Dari sudut pandang pasar keuangan, perlambatan ekonomi Tiongkok juga dapat membebani ekuitas, dengan potensi dampak negatif terhadap kekayaan konsumen. Pada tahun 2020, 75 perusahaan dalam indeks S&P 500 (20% dari total kapitalisasi pasar) dan 100 perusahaan dalam indeks STOXX Europe 60 (30% dari total kapitalisasi pasar) melakukan penjualan di Tiongkok. Di antara perusahaan-perusahaan ini, Cina menyumbang 15% dari total pendapatan di AS dan 12% di Eropa. Oleh karena itu, perlambatan ekonomi Tiongkok dapat membebani pasar modal, yang berdampak pada konsumsi rumah tangga dan swasta melalui efek kekayaan negatif. Sekuritas yang dipermasalahkan berjumlah 25% dari aset keuangan rumah tangga Jerman, pada 28% di Perancis, sekitar 40% masuk Italia e Spanyol dan hingga 55% di Usa.
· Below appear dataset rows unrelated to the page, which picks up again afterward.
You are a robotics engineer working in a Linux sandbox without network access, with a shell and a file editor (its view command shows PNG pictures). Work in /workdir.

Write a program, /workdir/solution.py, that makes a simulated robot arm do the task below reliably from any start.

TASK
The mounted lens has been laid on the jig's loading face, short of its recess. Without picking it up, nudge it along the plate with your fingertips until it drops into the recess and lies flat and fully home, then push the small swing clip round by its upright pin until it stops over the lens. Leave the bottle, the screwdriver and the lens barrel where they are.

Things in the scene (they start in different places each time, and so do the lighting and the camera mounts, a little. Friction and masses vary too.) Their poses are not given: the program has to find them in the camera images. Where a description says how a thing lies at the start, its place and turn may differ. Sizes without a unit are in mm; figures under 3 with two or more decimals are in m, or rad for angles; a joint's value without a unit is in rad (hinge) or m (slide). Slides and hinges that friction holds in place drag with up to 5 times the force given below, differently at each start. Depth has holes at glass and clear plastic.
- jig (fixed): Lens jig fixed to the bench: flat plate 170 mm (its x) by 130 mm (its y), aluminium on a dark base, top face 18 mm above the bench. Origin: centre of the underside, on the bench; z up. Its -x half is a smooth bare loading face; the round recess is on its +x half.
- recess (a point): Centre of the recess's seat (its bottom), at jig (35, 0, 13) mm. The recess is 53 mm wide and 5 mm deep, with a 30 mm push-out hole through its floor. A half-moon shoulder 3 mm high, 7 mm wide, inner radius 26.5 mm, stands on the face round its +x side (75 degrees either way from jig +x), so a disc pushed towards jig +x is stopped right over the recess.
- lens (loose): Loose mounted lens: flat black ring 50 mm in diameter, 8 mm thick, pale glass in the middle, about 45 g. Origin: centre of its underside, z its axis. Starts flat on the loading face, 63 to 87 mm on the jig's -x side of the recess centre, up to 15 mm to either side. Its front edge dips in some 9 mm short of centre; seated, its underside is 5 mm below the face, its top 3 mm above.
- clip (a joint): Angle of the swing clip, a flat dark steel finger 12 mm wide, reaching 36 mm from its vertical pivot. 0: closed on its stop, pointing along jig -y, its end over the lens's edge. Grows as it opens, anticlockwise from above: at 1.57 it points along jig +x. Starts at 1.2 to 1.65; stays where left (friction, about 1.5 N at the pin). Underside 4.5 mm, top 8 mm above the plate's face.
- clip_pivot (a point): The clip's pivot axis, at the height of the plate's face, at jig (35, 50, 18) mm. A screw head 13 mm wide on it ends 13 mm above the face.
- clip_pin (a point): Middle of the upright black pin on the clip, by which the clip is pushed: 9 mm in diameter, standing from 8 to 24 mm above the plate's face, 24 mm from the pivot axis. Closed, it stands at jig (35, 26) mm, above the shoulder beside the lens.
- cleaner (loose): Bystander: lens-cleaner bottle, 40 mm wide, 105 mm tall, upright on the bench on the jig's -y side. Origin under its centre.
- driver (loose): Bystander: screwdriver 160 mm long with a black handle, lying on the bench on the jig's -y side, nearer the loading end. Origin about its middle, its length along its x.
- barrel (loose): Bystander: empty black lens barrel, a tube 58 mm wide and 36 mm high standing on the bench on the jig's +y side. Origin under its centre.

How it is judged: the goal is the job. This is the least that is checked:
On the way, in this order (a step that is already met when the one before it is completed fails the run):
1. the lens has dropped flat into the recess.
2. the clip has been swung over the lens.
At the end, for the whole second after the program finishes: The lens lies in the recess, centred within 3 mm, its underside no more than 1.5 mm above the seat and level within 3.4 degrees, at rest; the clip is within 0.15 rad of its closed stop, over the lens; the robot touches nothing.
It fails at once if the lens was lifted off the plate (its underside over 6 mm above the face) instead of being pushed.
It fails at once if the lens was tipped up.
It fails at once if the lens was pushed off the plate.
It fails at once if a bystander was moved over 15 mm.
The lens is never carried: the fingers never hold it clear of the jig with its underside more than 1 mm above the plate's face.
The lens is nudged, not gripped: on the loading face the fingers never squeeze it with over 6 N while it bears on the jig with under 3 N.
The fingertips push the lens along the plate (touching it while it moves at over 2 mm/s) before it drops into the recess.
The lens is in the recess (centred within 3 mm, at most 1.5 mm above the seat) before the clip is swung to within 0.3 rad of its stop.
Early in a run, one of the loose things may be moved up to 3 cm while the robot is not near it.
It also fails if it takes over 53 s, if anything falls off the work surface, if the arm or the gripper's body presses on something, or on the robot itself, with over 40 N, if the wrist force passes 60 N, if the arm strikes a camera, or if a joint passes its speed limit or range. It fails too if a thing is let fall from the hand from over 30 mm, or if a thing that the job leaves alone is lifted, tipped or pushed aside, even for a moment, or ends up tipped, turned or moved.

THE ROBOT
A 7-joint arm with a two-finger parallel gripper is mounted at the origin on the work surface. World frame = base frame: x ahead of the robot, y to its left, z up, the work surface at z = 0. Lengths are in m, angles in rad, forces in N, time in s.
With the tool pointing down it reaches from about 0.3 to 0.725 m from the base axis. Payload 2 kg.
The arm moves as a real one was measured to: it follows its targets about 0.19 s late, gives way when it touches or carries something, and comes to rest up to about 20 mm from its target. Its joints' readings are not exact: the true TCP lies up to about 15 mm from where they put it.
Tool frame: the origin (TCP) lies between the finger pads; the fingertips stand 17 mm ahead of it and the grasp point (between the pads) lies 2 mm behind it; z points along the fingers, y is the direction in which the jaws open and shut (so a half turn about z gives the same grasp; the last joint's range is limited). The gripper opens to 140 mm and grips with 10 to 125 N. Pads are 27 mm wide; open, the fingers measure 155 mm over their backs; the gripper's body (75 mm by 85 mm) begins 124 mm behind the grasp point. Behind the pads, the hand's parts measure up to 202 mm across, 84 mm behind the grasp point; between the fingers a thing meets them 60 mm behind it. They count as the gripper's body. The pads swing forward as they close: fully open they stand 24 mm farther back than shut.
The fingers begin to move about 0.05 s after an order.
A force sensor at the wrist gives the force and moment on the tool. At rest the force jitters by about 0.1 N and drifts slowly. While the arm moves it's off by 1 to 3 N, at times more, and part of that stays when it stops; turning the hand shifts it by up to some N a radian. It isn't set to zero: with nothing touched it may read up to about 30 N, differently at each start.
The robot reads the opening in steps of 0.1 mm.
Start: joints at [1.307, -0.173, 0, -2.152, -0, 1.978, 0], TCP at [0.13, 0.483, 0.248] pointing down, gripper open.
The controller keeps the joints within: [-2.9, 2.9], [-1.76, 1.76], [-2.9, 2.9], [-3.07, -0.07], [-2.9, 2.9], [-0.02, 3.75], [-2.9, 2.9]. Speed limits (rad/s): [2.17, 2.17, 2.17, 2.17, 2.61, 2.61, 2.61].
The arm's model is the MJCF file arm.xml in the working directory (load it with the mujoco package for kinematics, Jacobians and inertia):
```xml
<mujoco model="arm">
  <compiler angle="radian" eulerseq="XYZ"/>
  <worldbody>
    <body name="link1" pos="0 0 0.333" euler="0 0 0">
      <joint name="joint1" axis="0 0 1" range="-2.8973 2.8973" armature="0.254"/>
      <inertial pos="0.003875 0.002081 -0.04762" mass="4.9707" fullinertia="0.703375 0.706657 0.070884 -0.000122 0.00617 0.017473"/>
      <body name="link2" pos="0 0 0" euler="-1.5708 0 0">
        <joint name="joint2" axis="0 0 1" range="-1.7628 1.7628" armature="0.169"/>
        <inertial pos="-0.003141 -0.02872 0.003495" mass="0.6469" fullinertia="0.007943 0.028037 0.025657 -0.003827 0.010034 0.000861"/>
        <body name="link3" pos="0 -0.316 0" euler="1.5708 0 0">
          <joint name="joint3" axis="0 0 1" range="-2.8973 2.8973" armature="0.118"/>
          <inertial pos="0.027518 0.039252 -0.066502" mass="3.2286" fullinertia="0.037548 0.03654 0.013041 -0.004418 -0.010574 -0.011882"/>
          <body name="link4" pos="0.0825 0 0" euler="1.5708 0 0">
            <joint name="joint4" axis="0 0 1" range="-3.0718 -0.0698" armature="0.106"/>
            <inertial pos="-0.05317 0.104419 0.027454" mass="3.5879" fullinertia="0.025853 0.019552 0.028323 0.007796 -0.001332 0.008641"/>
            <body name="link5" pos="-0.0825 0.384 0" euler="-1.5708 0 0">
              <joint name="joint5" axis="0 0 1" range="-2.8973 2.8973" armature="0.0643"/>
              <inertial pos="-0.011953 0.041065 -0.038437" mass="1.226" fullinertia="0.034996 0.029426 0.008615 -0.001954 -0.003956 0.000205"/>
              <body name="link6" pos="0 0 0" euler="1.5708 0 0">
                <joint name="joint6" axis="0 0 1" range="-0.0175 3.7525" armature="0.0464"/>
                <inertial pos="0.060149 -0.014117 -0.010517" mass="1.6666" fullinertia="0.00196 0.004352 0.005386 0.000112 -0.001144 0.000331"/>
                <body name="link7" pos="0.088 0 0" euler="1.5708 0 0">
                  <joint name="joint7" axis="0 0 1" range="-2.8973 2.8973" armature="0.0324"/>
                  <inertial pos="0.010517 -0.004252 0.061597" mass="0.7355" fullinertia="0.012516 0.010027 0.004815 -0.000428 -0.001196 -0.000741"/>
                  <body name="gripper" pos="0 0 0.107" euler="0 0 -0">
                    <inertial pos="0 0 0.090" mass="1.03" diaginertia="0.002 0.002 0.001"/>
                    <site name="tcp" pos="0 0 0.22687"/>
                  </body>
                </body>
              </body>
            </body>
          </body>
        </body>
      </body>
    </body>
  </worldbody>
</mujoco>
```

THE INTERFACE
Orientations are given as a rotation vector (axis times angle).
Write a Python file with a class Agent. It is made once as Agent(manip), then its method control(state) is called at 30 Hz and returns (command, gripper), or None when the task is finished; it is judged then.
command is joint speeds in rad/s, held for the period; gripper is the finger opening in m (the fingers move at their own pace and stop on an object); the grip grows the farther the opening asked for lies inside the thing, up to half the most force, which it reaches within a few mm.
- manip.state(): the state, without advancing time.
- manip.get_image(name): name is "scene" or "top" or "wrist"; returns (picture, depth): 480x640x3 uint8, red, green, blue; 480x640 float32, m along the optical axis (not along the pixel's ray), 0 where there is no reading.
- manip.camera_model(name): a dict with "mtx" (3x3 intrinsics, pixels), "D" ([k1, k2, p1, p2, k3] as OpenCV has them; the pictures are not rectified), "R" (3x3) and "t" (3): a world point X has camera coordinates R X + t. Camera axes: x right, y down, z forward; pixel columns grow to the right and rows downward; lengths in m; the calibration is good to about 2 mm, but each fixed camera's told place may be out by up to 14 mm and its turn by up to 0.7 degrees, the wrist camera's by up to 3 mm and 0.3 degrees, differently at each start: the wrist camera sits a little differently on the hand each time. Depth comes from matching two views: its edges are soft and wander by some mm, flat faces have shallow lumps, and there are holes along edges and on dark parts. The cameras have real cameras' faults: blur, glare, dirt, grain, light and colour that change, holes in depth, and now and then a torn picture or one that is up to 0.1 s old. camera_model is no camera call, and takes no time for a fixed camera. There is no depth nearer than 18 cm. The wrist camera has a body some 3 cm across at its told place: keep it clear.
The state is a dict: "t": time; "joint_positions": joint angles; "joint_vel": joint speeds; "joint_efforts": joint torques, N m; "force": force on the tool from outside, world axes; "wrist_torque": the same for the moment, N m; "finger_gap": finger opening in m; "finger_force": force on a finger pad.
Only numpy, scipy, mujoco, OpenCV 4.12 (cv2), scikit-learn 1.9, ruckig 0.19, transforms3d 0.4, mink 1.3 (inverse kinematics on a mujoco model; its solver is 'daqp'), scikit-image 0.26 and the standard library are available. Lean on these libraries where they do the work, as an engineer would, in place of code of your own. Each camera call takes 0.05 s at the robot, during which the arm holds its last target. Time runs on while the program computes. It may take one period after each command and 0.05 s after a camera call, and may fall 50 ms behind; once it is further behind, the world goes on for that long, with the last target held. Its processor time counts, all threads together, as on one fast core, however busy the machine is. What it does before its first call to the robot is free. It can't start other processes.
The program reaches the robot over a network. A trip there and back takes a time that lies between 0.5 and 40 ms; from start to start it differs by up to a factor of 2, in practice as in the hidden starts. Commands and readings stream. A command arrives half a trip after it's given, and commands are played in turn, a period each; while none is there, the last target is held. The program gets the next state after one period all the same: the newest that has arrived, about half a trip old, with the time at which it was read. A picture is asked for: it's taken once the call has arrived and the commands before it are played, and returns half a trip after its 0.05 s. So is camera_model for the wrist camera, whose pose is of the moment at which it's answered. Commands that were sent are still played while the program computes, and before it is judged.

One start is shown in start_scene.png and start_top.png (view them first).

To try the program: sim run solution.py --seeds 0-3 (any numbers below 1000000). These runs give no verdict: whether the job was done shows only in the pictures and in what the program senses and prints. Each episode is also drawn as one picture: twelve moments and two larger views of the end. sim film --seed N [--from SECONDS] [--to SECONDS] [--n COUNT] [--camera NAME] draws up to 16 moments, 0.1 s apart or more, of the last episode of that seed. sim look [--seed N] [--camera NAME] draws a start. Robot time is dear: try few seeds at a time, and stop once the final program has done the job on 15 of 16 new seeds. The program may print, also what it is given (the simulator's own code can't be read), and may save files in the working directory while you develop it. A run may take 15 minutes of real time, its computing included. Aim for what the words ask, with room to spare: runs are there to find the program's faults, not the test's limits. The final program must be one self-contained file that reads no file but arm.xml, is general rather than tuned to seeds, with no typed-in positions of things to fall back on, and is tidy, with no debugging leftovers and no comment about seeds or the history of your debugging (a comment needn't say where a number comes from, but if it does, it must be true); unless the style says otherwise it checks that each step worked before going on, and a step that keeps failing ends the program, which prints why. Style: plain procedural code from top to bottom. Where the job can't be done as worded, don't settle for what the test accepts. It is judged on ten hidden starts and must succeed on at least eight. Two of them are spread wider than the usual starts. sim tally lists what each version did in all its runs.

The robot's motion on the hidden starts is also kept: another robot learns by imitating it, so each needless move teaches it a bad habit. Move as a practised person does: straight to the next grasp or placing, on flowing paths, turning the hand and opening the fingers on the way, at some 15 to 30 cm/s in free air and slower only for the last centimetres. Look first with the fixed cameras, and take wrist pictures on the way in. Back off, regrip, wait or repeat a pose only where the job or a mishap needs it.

Bisakah kekhawatiran tentang sektor real estat China berfungsi sebagai peringatan bagi negara lain? Dalam studi tersebut, para analis tidak menemukan perusahaan lain yang menghadirkan risiko sebesar itu Evergrand. Bentuk lebih lanjut dari kejatuhan keuangan, bahkan jika penyebaran sentimen dihindari (baik di ekuitas maupun kredit korporasi), ada di tingkat sektor real estat. Peristiwa terkini telah menempatkan industri di bawah pengawasan ketat tidak hanya di China, tetapi juga di seluruh dunia. Dihadapkan dengan ketidakpastian seputar pemulihan pasca-Covid, jejak jangka panjang yang ditinggalkan krisis di sektor ini masih belum pasti, mengingat transisi ke pekerjaan jarak jauh dan kenaikan harga properti.